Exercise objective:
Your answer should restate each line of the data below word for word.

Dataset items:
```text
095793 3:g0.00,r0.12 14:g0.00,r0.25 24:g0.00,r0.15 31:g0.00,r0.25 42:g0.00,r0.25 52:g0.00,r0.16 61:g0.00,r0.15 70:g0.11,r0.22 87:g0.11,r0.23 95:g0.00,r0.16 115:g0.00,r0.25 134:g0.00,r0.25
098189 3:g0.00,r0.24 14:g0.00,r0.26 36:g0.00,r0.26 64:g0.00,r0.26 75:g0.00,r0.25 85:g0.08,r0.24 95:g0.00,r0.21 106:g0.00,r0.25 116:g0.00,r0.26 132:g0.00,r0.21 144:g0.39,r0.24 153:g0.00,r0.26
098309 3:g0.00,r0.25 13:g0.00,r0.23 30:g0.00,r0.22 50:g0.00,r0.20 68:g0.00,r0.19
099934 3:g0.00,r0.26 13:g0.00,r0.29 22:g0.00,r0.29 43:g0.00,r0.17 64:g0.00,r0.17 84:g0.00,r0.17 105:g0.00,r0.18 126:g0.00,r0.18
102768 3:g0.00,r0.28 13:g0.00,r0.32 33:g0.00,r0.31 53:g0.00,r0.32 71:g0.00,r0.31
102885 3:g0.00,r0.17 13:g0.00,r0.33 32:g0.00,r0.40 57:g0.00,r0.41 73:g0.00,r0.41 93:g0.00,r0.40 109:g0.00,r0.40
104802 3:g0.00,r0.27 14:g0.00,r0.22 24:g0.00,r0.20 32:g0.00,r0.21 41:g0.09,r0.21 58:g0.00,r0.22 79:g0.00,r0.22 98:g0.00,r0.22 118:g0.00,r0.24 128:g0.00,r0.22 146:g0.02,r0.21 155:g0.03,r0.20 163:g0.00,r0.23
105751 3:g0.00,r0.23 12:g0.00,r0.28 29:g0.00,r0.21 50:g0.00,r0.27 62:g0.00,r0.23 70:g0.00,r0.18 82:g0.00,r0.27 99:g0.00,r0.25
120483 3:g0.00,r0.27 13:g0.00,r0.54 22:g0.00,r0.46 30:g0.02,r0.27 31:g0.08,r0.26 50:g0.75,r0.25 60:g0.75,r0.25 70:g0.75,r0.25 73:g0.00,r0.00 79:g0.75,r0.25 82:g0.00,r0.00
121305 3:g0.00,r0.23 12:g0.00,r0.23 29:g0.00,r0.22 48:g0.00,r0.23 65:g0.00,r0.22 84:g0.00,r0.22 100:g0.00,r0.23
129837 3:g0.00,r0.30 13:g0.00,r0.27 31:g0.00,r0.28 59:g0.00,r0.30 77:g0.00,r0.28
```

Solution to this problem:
```text
095793 3:g0.00,r0.12 14:g0.00,r0.25 24:g0.00,r0.15 31:g0.00,r0.25 42:g0.00,r0.25 52:g0.00,r0.16 61:g0.00,r0.15 70:g0.11,r0.22 87:g0.11,r0.23 95:g0.00,r0.16 115:g0.00,r0.25 134:g0.00,r0.25
098189 3:g0.00,r0.24 14:g0.00,r0.26 36:g0.00,r0.26 64:g0.00,r0.26 75:g0.00,r0.25 85:g0.08,r0.24 95:g0.00,r0.21 106:g0.00,r0.25 116:g0.00,r0.26 132:g0.00,r0.21 144:g0.39,r0.24 153:g0.00,r0.26
098309 3:g0.00,r0.25 13:g0.00,r0.23 30:g0.00,r0.22 50:g0.00,r0.20 68:g0.00,r0.19
099934 3:g0.00,r0.26 13:g0.00,r0.29 22:g0.00,r0.29 43:g0.00,r0.17 64:g0.00,r0.17 84:g0.00,r0.17 105:g0.00,r0.18 126:g0.00,r0.18
102768 3:g0.00,r0.28 13:g0.00,r0.32 33:g0.00,r0.31 53:g0.00,r0.32 71:g0.00,r0.31
102885 3:g0.00,r0.17 13:g0.00,r0.33 32:g0.00,r0.40 57:g0.00,r0.41 73:g0.00,r0.41 93:g0.00,r0.40 109:g0.00,r0.40
104802 3:g0.00,r0.27 14:g0.00,r0.22 24:g0.00,r0.20 32:g0.00,r0.21 41:g0.09,r0.21 58:g0.00,r0.22 79:g0.00,r0.22 98:g0.00,r0.22 118:g0.00,r0.24 128:g0.00,r0.22 146:g0.02,r0.21 155:g0.03,r0.20 163:g0.00,r0.23
105751 3:g0.00,r0.23 12:g0.00,r0.28 29:g0.00,r0.21 50:g0.00,r0.27 62:g0.00,r0.23 70:g0.00,r0.18 82:g0.00,r0.27 99:g0.00,r0.25
120483 3:g0.00,r0.27 13:g0.00,r0.54 22:g0.00,r0.46 30:g0.02,r0.27 31:g0.08,r0.26 50:g0.75,r0.25 60:g0.75,r0.25 70:g0.75,r0.25 73:g0.00,r0.00 79:g0.75,r0.25 82:g0.00,r0.00
121305 3:g0.00,r0.23 12:g0.00,r0.23 29:g0.00,r0.22 48:g0.00,r0.23 65:g0.00,r0.22 84:g0.00,r0.22 100:g0.00,r0.23
129837 3:g0.00,r0.30 13:g0.00,r0.27 31:g0.00,r0.28 59:g0.00,r0.30 77:g0.00,r0.28
```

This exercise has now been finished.